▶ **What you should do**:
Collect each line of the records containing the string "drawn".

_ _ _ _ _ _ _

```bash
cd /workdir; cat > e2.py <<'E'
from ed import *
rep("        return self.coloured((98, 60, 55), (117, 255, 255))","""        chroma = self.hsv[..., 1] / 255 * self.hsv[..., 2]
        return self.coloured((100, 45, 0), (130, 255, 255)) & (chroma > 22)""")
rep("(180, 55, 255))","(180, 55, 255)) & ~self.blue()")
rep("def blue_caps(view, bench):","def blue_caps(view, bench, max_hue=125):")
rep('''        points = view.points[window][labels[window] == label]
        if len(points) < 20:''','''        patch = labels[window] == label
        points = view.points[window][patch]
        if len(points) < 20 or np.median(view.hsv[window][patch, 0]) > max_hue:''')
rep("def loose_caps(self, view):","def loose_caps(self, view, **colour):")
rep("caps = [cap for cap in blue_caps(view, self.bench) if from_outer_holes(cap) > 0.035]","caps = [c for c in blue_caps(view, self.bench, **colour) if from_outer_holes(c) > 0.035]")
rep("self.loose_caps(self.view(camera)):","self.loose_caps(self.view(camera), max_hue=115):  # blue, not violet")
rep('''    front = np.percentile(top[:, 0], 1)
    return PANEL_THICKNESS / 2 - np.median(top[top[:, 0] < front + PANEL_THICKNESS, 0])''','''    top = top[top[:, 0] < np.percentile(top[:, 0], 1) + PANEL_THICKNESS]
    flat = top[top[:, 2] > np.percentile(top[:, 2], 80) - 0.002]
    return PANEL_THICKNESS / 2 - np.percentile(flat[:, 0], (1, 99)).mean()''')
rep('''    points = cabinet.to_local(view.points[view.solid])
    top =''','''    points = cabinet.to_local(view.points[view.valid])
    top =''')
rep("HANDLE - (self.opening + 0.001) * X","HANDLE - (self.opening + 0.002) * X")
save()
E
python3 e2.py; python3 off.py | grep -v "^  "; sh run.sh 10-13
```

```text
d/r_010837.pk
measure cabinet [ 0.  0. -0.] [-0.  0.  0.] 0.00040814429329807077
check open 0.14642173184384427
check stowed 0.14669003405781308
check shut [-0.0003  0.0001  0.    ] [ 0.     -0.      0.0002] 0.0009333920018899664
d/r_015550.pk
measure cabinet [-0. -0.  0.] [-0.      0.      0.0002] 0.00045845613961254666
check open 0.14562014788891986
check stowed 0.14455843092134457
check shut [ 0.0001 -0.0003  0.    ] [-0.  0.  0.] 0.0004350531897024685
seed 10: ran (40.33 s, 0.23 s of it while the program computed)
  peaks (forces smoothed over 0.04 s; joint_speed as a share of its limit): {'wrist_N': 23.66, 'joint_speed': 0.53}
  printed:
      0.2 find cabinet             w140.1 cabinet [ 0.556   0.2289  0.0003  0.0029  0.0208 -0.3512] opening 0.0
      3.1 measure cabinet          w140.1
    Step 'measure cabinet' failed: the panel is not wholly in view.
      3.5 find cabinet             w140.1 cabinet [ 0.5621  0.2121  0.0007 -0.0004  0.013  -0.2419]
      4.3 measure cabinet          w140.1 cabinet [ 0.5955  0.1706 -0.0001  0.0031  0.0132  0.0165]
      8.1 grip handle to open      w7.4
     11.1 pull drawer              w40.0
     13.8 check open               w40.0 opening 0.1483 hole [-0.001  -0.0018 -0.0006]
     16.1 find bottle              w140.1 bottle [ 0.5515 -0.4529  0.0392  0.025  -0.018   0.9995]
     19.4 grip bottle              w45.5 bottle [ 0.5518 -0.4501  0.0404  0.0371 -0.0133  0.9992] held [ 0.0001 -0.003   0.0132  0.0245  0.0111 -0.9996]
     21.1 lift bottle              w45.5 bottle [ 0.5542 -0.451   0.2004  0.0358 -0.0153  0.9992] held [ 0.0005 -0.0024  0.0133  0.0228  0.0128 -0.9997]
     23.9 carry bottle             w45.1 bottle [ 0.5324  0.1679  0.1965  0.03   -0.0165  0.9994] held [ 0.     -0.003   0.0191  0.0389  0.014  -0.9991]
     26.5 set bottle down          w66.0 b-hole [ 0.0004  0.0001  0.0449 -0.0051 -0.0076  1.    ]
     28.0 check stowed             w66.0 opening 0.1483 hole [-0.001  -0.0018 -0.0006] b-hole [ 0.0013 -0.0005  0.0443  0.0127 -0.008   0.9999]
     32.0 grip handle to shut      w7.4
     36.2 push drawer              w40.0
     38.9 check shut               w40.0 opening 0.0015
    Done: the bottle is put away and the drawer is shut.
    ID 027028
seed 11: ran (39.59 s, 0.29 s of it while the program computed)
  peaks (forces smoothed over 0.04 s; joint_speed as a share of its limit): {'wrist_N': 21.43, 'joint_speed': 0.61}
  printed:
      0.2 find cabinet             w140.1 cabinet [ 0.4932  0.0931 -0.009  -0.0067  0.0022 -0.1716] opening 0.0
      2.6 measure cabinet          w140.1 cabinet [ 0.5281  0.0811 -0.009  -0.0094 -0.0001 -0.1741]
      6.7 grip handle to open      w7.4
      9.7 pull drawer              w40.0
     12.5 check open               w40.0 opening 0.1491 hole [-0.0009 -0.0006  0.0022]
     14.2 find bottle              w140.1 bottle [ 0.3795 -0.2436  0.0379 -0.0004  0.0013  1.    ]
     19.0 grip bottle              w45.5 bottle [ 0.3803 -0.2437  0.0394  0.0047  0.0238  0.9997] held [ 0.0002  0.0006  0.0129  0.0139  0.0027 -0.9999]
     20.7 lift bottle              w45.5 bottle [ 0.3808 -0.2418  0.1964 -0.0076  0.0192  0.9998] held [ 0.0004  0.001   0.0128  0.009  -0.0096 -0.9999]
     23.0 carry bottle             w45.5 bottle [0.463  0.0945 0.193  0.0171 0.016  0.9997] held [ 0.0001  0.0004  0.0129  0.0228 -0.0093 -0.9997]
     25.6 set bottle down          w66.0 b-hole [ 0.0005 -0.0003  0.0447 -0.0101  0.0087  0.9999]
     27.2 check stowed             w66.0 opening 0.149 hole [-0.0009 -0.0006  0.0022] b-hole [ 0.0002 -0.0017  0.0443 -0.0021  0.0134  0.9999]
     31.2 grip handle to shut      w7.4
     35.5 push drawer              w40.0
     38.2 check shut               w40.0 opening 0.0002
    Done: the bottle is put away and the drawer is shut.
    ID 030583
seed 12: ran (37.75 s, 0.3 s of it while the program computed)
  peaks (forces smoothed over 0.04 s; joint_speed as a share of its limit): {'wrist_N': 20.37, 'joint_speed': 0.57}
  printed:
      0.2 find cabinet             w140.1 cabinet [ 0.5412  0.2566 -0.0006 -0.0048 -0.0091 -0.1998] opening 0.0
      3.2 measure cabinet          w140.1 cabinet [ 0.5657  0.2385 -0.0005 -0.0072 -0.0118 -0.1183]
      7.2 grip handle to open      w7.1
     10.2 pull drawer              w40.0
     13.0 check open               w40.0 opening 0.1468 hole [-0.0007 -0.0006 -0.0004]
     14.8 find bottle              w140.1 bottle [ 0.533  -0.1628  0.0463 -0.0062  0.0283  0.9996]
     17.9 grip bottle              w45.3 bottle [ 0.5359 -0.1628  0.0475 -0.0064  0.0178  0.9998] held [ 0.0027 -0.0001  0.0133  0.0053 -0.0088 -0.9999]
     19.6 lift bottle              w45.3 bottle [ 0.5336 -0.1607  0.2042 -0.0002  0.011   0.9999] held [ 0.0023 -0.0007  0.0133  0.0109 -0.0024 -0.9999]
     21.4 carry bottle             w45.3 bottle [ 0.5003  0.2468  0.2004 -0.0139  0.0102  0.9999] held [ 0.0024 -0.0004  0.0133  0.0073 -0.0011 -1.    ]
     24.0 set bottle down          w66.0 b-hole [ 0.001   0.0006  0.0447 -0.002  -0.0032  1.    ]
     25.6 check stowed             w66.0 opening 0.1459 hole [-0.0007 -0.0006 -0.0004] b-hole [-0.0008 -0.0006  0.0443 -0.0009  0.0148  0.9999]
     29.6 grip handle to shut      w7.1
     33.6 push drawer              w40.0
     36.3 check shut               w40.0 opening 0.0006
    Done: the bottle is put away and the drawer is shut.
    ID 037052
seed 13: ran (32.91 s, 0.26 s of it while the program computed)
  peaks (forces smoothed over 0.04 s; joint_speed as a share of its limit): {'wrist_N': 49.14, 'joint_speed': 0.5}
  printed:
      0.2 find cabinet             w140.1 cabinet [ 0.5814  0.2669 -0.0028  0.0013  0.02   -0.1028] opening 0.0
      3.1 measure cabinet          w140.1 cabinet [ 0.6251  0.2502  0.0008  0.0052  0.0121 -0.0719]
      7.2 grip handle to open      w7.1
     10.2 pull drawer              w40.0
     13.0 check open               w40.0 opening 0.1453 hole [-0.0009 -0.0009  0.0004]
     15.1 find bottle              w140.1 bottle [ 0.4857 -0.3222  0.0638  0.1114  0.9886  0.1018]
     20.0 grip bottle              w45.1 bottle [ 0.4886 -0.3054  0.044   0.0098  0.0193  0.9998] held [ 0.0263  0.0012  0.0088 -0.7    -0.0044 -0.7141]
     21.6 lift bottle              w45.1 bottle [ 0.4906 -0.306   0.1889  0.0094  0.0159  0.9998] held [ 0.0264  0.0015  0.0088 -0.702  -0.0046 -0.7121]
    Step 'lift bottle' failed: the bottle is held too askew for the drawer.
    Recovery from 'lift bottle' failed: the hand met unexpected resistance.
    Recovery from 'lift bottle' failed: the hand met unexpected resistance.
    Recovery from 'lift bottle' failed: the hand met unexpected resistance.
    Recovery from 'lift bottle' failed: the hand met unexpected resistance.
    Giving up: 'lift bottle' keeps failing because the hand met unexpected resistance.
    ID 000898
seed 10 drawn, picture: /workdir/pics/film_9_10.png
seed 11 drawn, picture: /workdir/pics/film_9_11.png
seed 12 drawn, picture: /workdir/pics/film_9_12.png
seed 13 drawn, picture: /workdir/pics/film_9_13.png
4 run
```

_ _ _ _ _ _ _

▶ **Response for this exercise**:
seed 10 drawn, picture: /workdir/pics/film_9_10.png
seed 11 drawn, picture: /workdir/pics/film_9_11.png
seed 12 drawn, picture: /workdir/pics/film_9_12.png
seed 13 drawn, picture: /workdir/pics/film_9_13.png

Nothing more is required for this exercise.